Critique : American dreamz

Flore Geffroy | 24 avril 2006
Flore Geffroy | 24 avril 2006

Heureux réalisateur d'American Pie, Pour un garçon et En bonne compagnie, Paul Weitz était attendu au tournant pour son nouvel opus, dont l'argument principal de vente promettait moult merveilles satiriques et dézingage en bonne et dûe forme d'une certaine idée de l'Amérique. Ce serait donc, sur le papier, une farce poilante, qui s'en prendrait à un Président plus benêt que nature et dégringolant dans les sondages, un aide de camp plus manipulateur que le vrai, une émission de télé populo pour découvrir aujourd'hui les talents de demain, des beaufs scotchés sur leur canapé devant la petite lucarne et conquis par des erzatz de stars en devenir. Pour lier la sauce, on prendrait un échantillon – évidemment – représentatif de la diversité de cette Amérique goulûe de ces paillettes qui font oublier cette lointaine guerre (d'Irak), ailleurs. Puis, vertus du scénario aidant, on ferait la comique démonstration que l'Amérique de ce début de siècle, vraiment, a perdu le sens des priorités. Du pain, des jeux : voilà à quoi carburent les Américains, ces grands enfants naïfs.

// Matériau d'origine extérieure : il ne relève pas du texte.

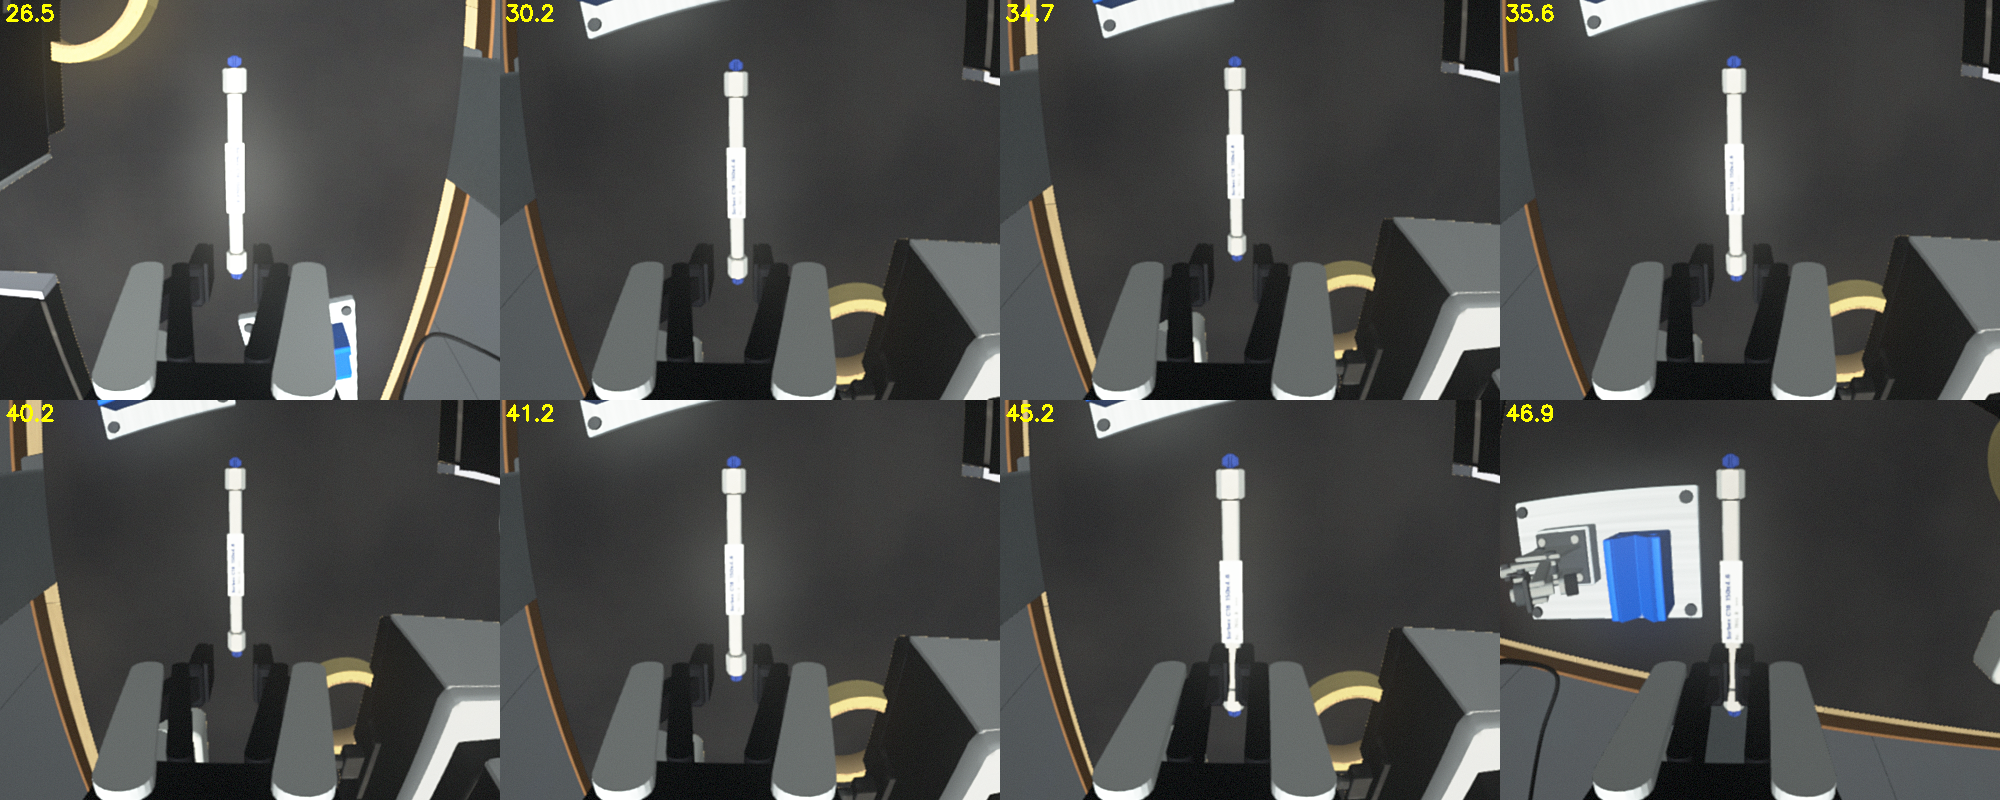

Alléchante les vingt premières minutes, la farce caricature à tour de scènes des personnages clichés dont les airs de ressemblance avec des personnes existantes ne sont absolument pas fortuits. Et ça marche dans un premier temps, surtout grâce aux numéros parfois réjouissants des comédiens, Dennis Quaid en tête. Avec ses airs de W. Bush, il mérite le détour, qu'il gobe ses pistaches ou découvre hébété que le monde n'est peut-être pas binaire ; Mandy Moore, en donzelle pulpeuse d'un bled paumé de l'Ohio, se la joue pile poil très future Britney Spears, les dents aussi étincelantes et la lippe aussi gourmande ; Sam Golzari rend Omer, djihadiste raté et chanteur de pacotille, décalé comme un poisson pédalant à l'envers sur une bicyclette. Et puis il y a Hugh Grant, à la fois irrésistible et crispant. Il est cette fois Martin Tweed, présentateur vedette imbu de sa personne, frimeur, rouleur de mécaniques, dandy cynique et redouté. Mais il pourrait aussi bien être à nouveau Daniel Cleaver dans Le journal de Bridget Jones ou Will dans Pour un garçon, tant il joue ad lib le même type de personnage (message personnel : Hugh, s'il vous plaît, prenez des risques parfois, on aimerait bien vous voir à contre-emploi).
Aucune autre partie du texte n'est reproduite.